L’art plastique, qui travaille toujours pour le moment, saisira, dès qu’il choisit un sujet pathétique, le moment qui excite la terreur, tandis que la poésie s’attache à ceux qui excitent la peur et la pitié. Dans le groupe du Laocoon, la souffrance du père inspire la terreur au plus haut point ; en lui, la sculpture a accompli son œuvre souveraine ; mais, soit pour parcourir le cercle de tous les sentiments humains, soit pour adoucir l’impression violente de la terreur, elle éveille la pitié pour l’état du plus jeune fils et pour l’autre la peur, en même temps qu’elle laisse encore pour lui de l’espérance. Par là les artistes ont mis, au moyen de la variété, un certain équilibre dans leur travail ; ils ont adouci et élevé l’effet par les effets, et achevé un ensemble qui parle aux sens et au cœur.

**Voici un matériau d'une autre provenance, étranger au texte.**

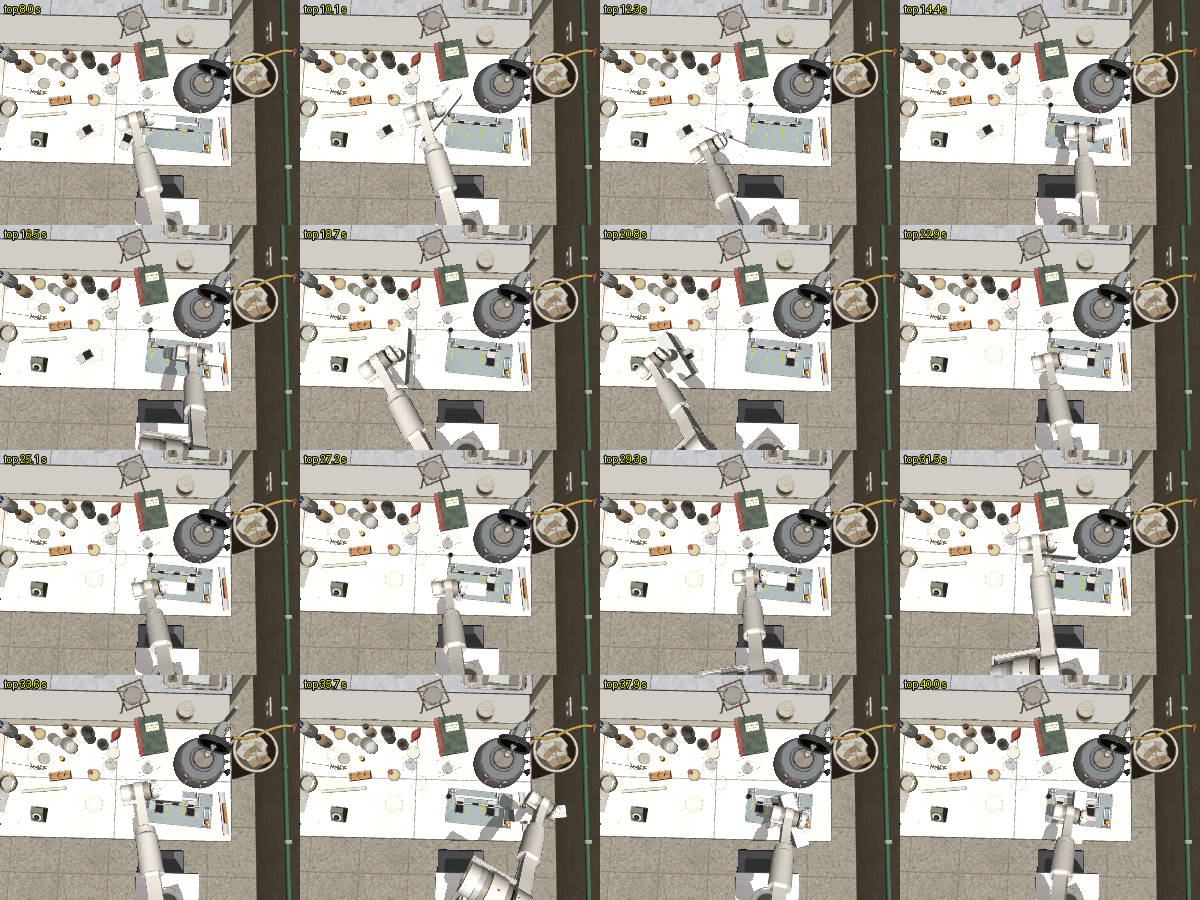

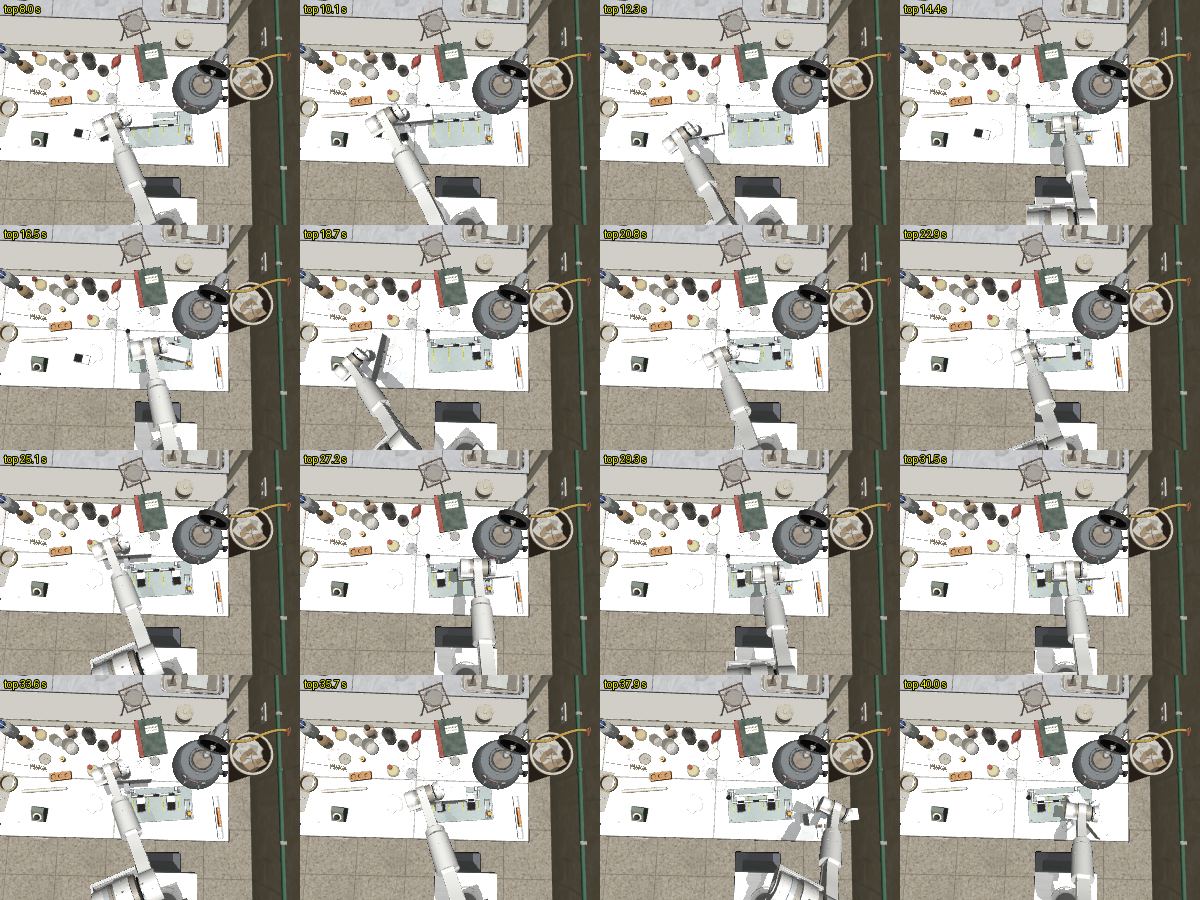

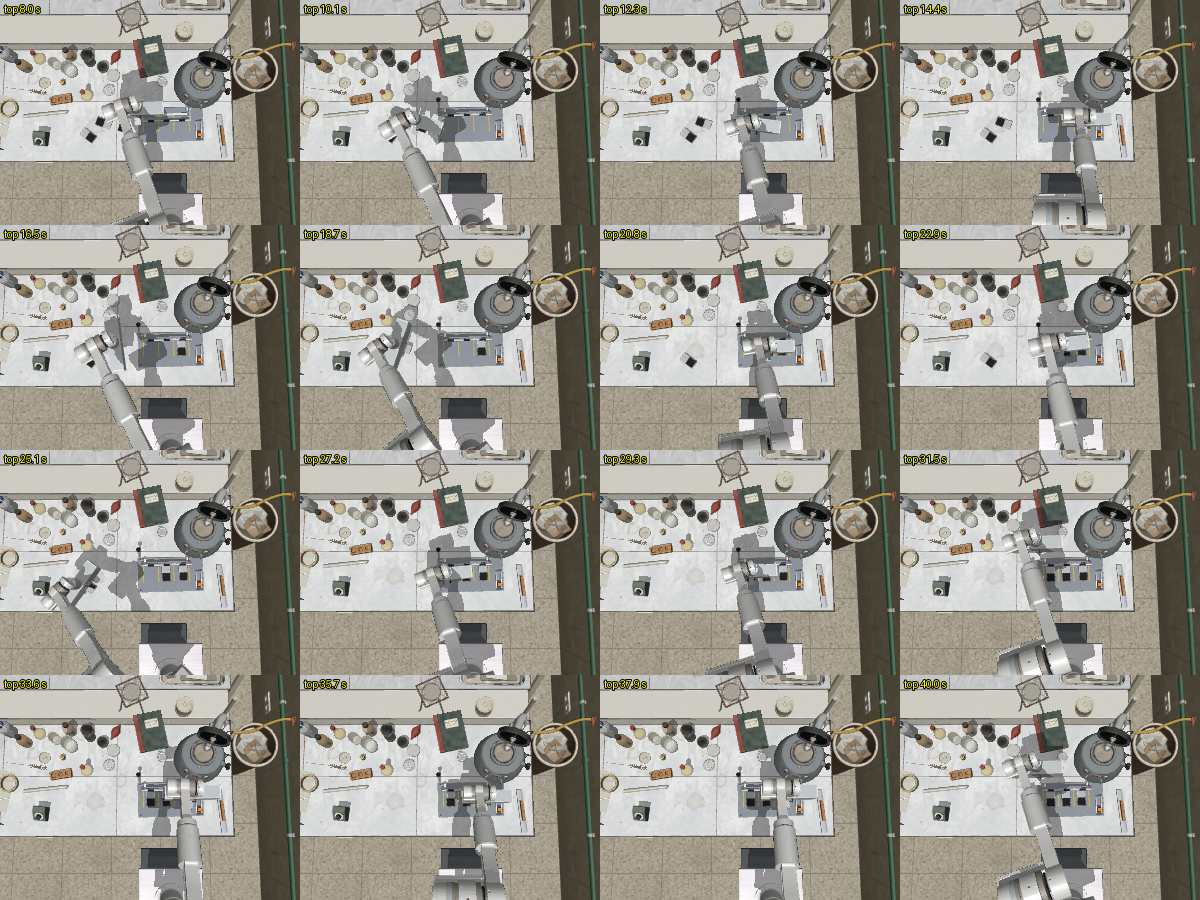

Enfin, nous oserions affirmer que cet ouvrage épuise son sujet, et remplit heureusement toutes les conditions de l’art. Il nous apprend que, si le maître peut répandre sur des sujets simples et paisibles le sentiment qu’il a de la beauté, ce sentiment se montre toutefois dans son énergie et sa dignité la plus haute, quand il déploie sa force en traçant des caractères variés et qu’il sait modérer et contenir dans l’imitation artiste les éclats passionnés de la nature humaine. Les statues connues sous le nom de la famille de Niobé et le groupe du taureau Farnèse sont du petit nombre des scènes pathétiques qui nous soient restées de la sculpture antique.